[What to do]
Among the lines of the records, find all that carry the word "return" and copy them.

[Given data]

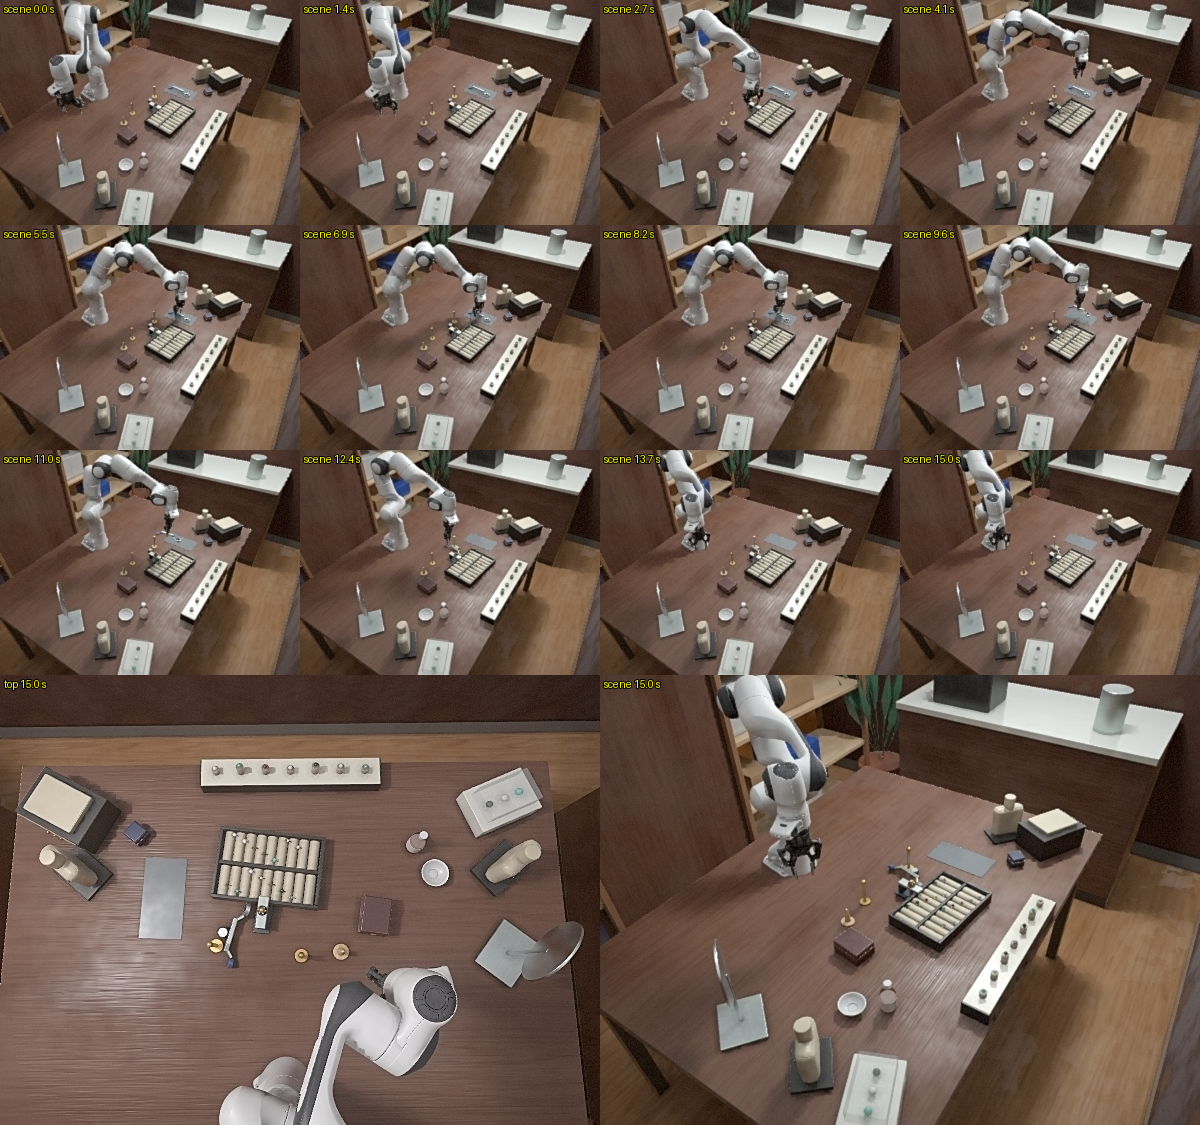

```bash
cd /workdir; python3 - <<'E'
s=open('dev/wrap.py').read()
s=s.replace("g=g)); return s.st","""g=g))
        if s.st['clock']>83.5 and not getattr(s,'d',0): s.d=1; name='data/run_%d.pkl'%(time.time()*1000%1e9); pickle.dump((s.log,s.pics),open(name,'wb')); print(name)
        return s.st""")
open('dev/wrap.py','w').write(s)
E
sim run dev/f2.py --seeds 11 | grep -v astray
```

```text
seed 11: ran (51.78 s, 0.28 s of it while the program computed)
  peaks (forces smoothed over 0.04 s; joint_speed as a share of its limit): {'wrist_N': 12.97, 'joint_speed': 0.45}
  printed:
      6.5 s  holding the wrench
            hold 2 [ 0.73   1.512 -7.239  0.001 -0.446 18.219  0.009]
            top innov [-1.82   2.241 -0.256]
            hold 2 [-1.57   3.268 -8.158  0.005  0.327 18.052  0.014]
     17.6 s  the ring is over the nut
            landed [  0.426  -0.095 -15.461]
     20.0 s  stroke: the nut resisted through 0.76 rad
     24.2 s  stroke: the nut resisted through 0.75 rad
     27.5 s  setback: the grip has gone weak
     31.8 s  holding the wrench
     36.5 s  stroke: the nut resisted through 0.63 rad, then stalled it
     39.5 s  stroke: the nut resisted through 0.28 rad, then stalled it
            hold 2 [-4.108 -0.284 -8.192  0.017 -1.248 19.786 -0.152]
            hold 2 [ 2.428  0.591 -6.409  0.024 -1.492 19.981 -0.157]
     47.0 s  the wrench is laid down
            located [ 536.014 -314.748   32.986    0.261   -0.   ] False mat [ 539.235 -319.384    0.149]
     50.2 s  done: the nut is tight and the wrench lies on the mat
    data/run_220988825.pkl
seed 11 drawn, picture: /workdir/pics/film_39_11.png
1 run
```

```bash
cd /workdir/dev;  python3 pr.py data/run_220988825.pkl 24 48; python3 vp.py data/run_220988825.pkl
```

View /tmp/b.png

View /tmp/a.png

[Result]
s=s.replace("g=g)); return s.st","""g=g))
        return s.st""")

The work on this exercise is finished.